Marstallmensa mit neuer, beeindruckender Innengestaltung
Endlich nach Umbauarbeiten wieder geöffnet: der Marstallhof. Seit 1921 wird dort das ehemalige Zeughaus (1520 erbaut) als Mensa betrieben – eine der ältesten und traditionsreichsten Mensen ihrer Art in Deutschland.
16 Jahre nach der letzten Renovierung hat man das 1520 erbaute Zeughaus, das seit 1921 als Mensa betrieben wird, in nur neun Monaten umgebaut.

Streckenweise kommt man sich fast wie in einem Raumschiff vor: 16 Jahre nach der letzten Renovierung hat man das 1520 erbaute Zeughaus, das seit 1921 als Mensa betrieben wird, in nur neun Monaten umgebaut. Foto : Altenkirch

In den letzten Jahren zeigte sich, dass die Infrastruktur, die Funktionalität, die bauliche und innenarchitektonische Gestaltung wie auch die gastronomischen Möglichkeiten nicht mehr ganz den heutigen studentischen Bedürfnissen und Ansprüchen entsprachen und außerdem die letzte Renovierung bereits 16 Jahre zurück lag. Daher nahm das Studentenwerk mit Unterstützung von Seiten des Landes einen grundlegenden Umbau dieses altehrwürdigen Gebäudes in Angriff, als Bauherr und Projektleiter fungierte das Universitätsbauamt.

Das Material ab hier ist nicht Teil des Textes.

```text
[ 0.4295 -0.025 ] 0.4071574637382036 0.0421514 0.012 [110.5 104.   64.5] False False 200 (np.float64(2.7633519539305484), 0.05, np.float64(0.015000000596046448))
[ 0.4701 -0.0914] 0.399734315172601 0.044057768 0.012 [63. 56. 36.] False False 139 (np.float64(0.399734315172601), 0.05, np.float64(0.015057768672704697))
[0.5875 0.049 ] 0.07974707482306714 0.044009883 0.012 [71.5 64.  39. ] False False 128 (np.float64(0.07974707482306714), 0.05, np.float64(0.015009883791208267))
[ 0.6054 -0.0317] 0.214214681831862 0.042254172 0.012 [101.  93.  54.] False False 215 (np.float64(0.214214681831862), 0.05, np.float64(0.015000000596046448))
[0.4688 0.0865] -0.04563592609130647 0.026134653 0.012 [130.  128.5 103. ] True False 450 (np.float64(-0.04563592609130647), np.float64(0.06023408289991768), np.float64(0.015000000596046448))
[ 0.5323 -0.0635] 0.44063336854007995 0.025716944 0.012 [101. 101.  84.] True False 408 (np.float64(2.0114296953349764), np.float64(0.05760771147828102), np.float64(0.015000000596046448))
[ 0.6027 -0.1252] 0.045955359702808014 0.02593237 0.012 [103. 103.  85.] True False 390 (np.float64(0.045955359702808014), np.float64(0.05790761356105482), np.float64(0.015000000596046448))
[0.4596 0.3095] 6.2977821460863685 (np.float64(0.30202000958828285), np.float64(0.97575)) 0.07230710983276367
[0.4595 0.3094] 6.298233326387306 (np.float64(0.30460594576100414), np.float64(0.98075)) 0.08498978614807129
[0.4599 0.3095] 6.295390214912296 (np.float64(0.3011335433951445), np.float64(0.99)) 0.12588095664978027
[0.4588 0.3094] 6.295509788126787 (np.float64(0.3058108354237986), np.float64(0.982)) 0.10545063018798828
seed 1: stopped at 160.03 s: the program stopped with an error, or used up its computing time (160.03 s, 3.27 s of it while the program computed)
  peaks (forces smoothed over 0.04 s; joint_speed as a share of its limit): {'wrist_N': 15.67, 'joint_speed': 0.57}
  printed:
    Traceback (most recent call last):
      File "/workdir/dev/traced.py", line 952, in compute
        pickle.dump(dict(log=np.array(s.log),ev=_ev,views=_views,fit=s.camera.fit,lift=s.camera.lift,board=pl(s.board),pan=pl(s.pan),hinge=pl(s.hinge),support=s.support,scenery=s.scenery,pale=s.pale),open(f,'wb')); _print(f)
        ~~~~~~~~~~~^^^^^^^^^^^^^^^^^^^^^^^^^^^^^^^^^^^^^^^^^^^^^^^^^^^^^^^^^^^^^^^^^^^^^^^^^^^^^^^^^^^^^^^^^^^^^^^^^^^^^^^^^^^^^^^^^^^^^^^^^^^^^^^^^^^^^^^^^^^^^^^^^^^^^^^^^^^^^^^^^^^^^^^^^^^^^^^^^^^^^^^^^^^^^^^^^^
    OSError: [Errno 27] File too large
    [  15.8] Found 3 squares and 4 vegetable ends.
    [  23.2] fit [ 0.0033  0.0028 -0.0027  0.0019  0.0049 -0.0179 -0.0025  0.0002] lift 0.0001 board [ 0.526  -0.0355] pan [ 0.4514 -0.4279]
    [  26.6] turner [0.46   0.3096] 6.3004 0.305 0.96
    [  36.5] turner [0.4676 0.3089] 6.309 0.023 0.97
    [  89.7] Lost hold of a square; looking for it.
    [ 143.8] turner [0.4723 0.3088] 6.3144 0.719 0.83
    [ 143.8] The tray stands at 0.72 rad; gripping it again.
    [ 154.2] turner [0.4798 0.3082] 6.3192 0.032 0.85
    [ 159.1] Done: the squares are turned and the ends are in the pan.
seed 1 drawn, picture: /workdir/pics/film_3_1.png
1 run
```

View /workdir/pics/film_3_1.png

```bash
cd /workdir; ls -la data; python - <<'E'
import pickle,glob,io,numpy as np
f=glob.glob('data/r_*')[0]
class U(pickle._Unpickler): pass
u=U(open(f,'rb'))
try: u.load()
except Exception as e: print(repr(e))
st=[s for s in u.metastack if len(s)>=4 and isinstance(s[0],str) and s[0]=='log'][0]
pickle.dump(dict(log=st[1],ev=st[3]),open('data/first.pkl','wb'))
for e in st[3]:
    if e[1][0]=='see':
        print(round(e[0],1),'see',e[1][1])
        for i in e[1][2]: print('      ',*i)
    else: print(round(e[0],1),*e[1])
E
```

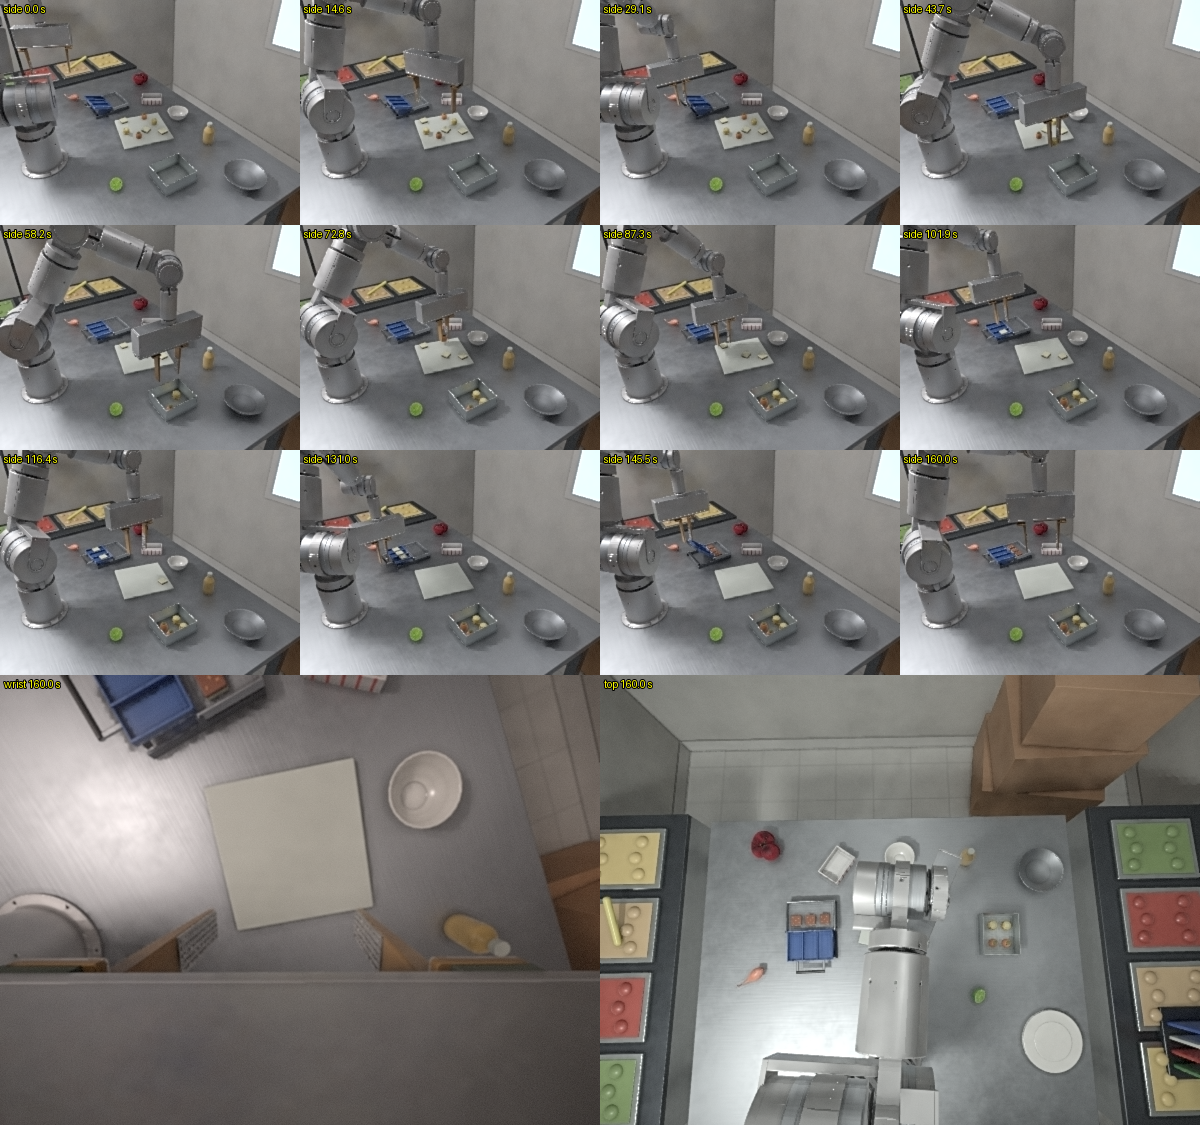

Das Gebäude wurde so umgestaltet, dass es weiterhin als Mensa fungiert und darüber hinaus als Bar und Club samt Bühne dazu einlädt, Live-Musikevents und größere Veranstaltungen wie Stand-up-Comedy, Lesungen, Filmvorführungen oder Discos zu veranstalten. Dabei galt es, den unverwechselbaren Charakter des Gebäudes zu erhalten. Aus diesem Grund wurde beim Umbau unter anderem darauf geachtet, das Mauerwerk unter den Spitzbögen zu entfernen und die zugemauerten Fenster zu öffnen, um die ursprüngliche Größe und Helligkeit des über 100 Meter langen Gebäudes wieder herzustellen. Nun erstrahlt das Zeughaus wieder in neuem Glanz.

Verwendet wurden ausschließlich natürliche Materialien: Steinboden aus Schiefer und Holzbeplankungen. Von großer Modernität zeugen die roten Fliesen, der sparsam verwendete Stahl, die großen Glasflächen und die schlichte weiß-graue Farbgebung der Wände. Die neuen Möbel aus Eichenholz wirken einfach, robust und sind zugleich zeitgemäß. Ein eigens engagiertes Lichtplanungsbüro hat fantastische Lichtinszenierungen geschaffen. Der riesige Raum kann nun in allen Farben des Regenbogens erstrahlen – von Aquariums-Grün bis zu Terracotta-Orange.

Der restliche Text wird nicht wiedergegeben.